The yoga world has its own particular brand of fame, bringing the salutations of adoring disciples in body-skimming clothes. To be a guru among these limber spiritual seekers is a responsibility—and one that Sharon Gannon and David Life do not take lightly. They created the Jivamukti Yoga Method—a physically rigorous and intellectually rich practice rooted in ancient wisdom and scriptures—in 1986; ever since, they’ve been honing their message that yoga is about much more than being able to wrap your foot behind your head.

Strong voices for veganism, animal rights, and the environment, Gannon and Life are yogi activists who remind everyone in their path that if you free the ass, the mind will follow. Their Jivamukti Yoga School has expanded beyond New York City to Canada and Europe, and the pair travel the world teaching workshops, giving lectures, training teachers, and circling back to the idea that the true aim of yoga is liberation and enlightenment. Images of the couple capture their trademark intensity (Life’s talk is peppered with references to the Yoga Sutras and other venerable texts) mixed with playfulness (Gannon has been photographed in crow pose flaunting a gown and high-heeled shoes). During a hiatus from a teaching tour that will send the duo as far afield as Bali and Japan, I caught up with Gannon and Life taking refuge at their upstate home and ashram, the Wild Woodstock Forest Sanctuary, amid the creatures of the woods they love so well.

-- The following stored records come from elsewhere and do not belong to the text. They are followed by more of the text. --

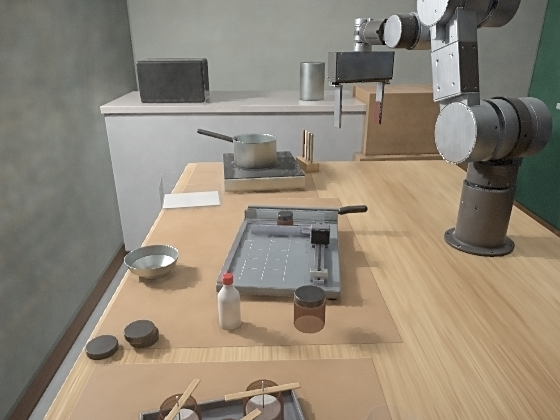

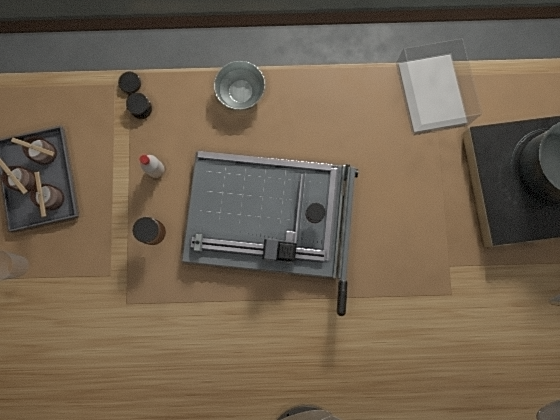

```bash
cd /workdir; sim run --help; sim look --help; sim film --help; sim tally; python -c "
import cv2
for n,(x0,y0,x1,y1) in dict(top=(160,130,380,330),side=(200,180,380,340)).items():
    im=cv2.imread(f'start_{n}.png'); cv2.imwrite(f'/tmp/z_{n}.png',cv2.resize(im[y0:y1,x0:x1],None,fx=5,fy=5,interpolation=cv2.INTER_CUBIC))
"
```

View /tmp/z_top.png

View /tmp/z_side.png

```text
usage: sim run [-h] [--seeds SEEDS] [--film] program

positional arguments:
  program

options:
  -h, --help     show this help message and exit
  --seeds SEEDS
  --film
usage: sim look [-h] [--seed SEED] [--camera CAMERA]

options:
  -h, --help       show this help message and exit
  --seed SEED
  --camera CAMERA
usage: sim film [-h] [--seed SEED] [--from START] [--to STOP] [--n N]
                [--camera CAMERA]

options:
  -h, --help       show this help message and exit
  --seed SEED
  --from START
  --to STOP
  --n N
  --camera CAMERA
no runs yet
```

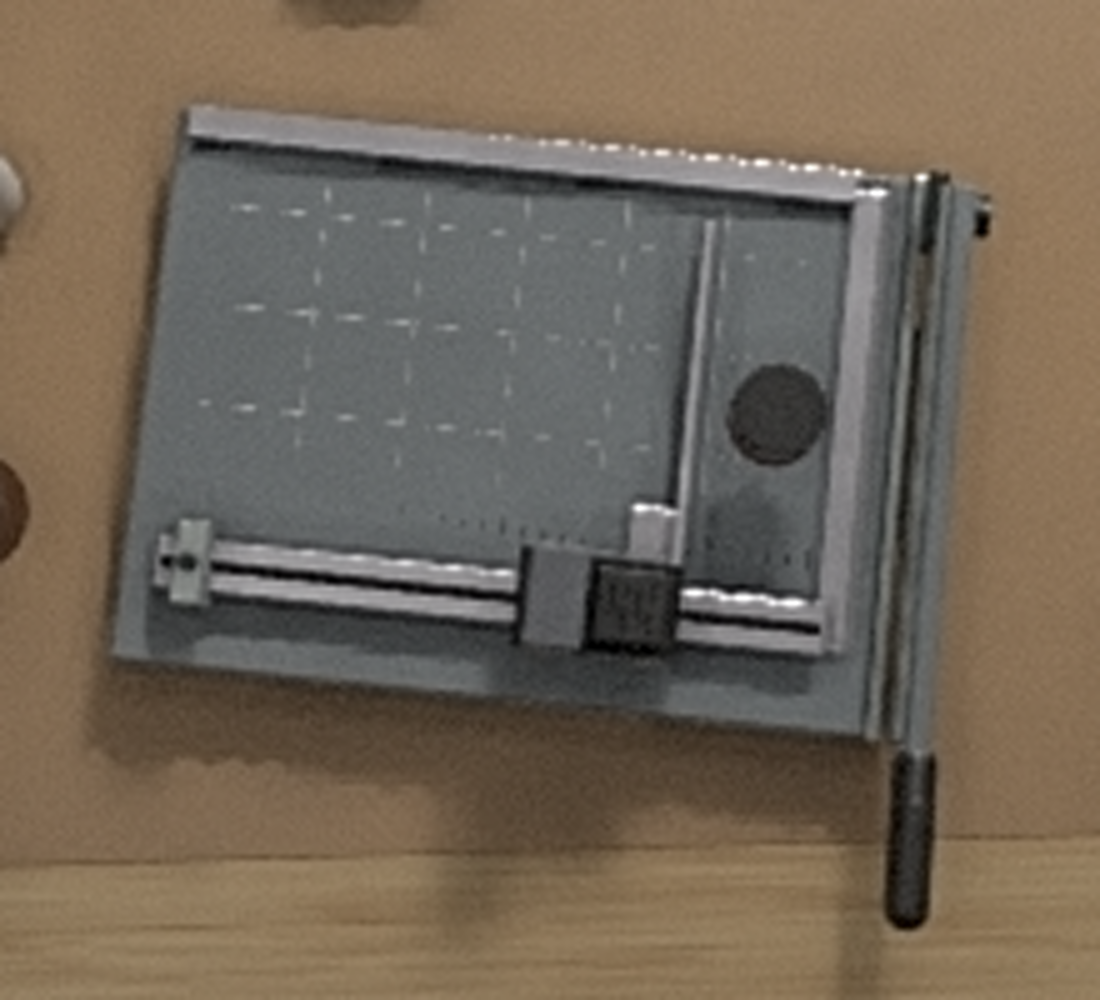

What drew you to Woodstock to create your home and ashram here?

Gannon: We don’t want to lose touch with what is wild. There isn’t much wild habitable land left—we spend so much of our time in urban, cultivated environments. We human beings have done a pretty good job of covering most of the ground with concrete or asphalt and the few open patches of dirt or grass we may come across are often either manicured and sprayed with herbicides and/or littered with plastic and trash. As a species we seem to have forgotten how to live without destroying the environment. Wild beings seem to know how to live in their environment and not mess it up. We live in Woodstock because we want to live close to those wild beings and try to learn a few things from them about living in harmony with the Earth. Our place is about 76 acres, mostly forest. It is home to many wild people including deer, black bears, foxes, raccoons, opossums, fish, and turkeys and other birds, as well as elemental beings and fairies. We bought the land because it had been slated for development and we didn’t want that to happen. We feel that trees are people, too, and should be left alone to live out their lives without human encroachment.

Advice to those who wish to live with a lighter spirit?

Life: Suffering is optional. The key to realizing the option is the understanding that the world is not coming at you but is a projection of your own state of mind. Yoga practices are designed to lift the veil of ignorance of which suffering is a part. But not everybody is interested in standing on their head! Everyone is interested in eating food and spends a large part of the day shopping, preparing, and eating food. If a person were to become a more conscious eater, that could be a path to enlightenment. The most simple guideline for conscious eating is to cause the least amount of pain and suffering as possible with your choices. Applying that criteria to the food on your plate becomes a spiritual practice, a political statement, based on the vision of a peaceful world.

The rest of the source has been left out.